Hugh Smith
Mary
(Bef 1632-)
Caleb Burbank
(1646-1690)
Martha Smith
(1648-)
Samuel Burbank
(1684-Cir 1747)

 

Family Links

Spouses/Children:
1. Lydia Bartlett

Samuel Burbank

  • Born: 15 Jul 1684, Rowley, Essex County, Massachusetts
  • Marriage (1): Lydia Bartlett circa 1708 in Byfield, MA
  • Died: Cir 1747 about age 63

  General Notes:

research of Ronald Colby

Research of John Burbank <jbrbnk@wcvt.com> via e-mail May 2006:
He lived for several years in Haverhill MA then moved to Hopkinton NH (formerly "Number 5"). In his will he states he was "of Number 5 so-called." Because he was captured by Indians and in a Quebec prison, he made a will in March 1747 in which he mentions his wife, sons Samuel, Caleb and Jonathan, and daughters Mehitable, Mary, and Sarah. He gave his land to Jonathan which was to return to Caleb if Jonathan "should not live to return home again." Jonathan had also been captured in the Indian raid. The History of Penacook, NH lists Samuel on the petition for the incorporation of the town in 1721, it being a petition from inhabitants of Essex County MA. He is also listed as a charter member of the First Church of Rumford (Concord NH) and Lydia joined the same year (1730); most of these original members came from Andover MA with one from Bradford MA and one from Newbury MA but Samuel's previous residence is not given. In quoting another source, Sedgley states, "It is supposed that this Samuel moved to Hopkinton."
Sedgley indicates that there are several accounts of the Indian capture and he quotes one without naming the source:
"On the early morning of Apr 22, 1746, eight persons were captured by the Indians at Woodwell's garrison, Samuel Burbank and his sons Caleb and Jonathan, among them.
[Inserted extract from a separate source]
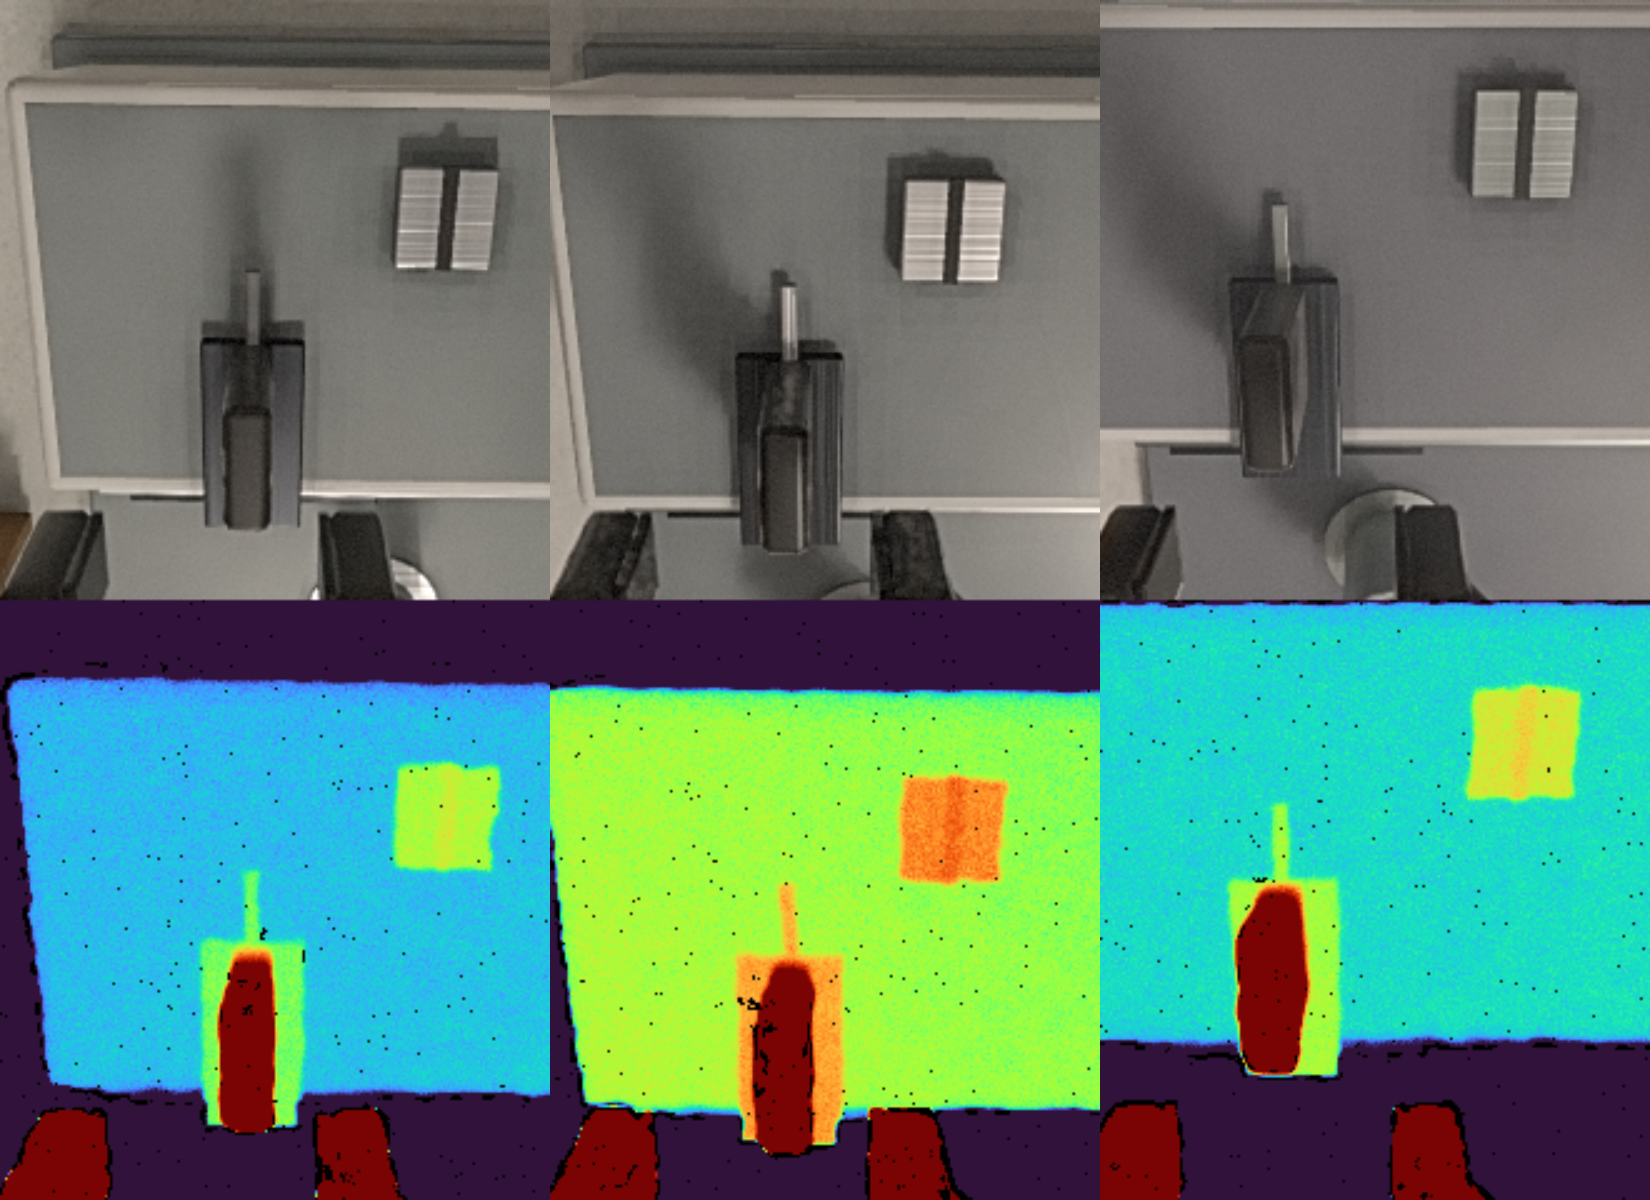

In the early morning, a man had gone from the garrison to the stockade, leaving the garrison door open; the Indians, who had been lurking near, entered and surprised the occupants. A soldier escaped; Mrs. Burbank, wife of Samuel Burbank, sprang into the cellar and concealed herself under a barrel which stood on its end. The Indians were of the St. Francis tribe, with headquarters near the Canada line. They intended to hold their victims for ransoms, or to sell them to the French, who held them for the same object. The captives were aroused from their beds and hurried to Canada and after a twelve days march through an almost unbroken wilderness, with only one meal a day at evening, mostly meat, of which there was a scanty supply, they arrived at their destination. Jonathan was left with an Indian family, but made his escape shortly afterwards. Caleb was left in a French family, and was released by funds that were raised at Chelmsford, Feb. 5, 1749. Jonathan, and others, making the appeal. Jonathan at that time was living at Penacook, N. H.; he afterwards became an officer in the French and Indian war and was killed by the Indians, who supposed him to be their avowed enemy."
Drake, in Indian Captives, (pp. 140, 142) states that it was Samuel Burbank who went out of the garrison in the morning and left the door unlatched; the Indians first caught him as he was caring for the animals in the barn, and from him learned of the weakness of the garrison.
Not many of his descendants have been traced out. No doubt he was the ancestor of many Burbank's now living in New Hampshire and elsewhere, as he had six sons. The births of his first four children are recorded at Haverhill, and also dates of the baptism of five of the younger children--the latter dates were probably sent in after he removed to New Hampshire. [1928 Genealogy of the Burbank Family, et. al, by George Burbank Sedgley]
d. between when will was made 23 Mar 1747 and proved 27 Jan 1748


Samuel married Lydia Bartlett, daughter of Christopher Bartlett and Sarah Weed, circa 1708 in Byfield, MA. (Lydia Bartlett was born on 19 Apr 1688 in Haverhill, Essex County, Massachusetts and died on 11 Mar 1776 in Hopkinton, Merrimack County, New Hampshire.)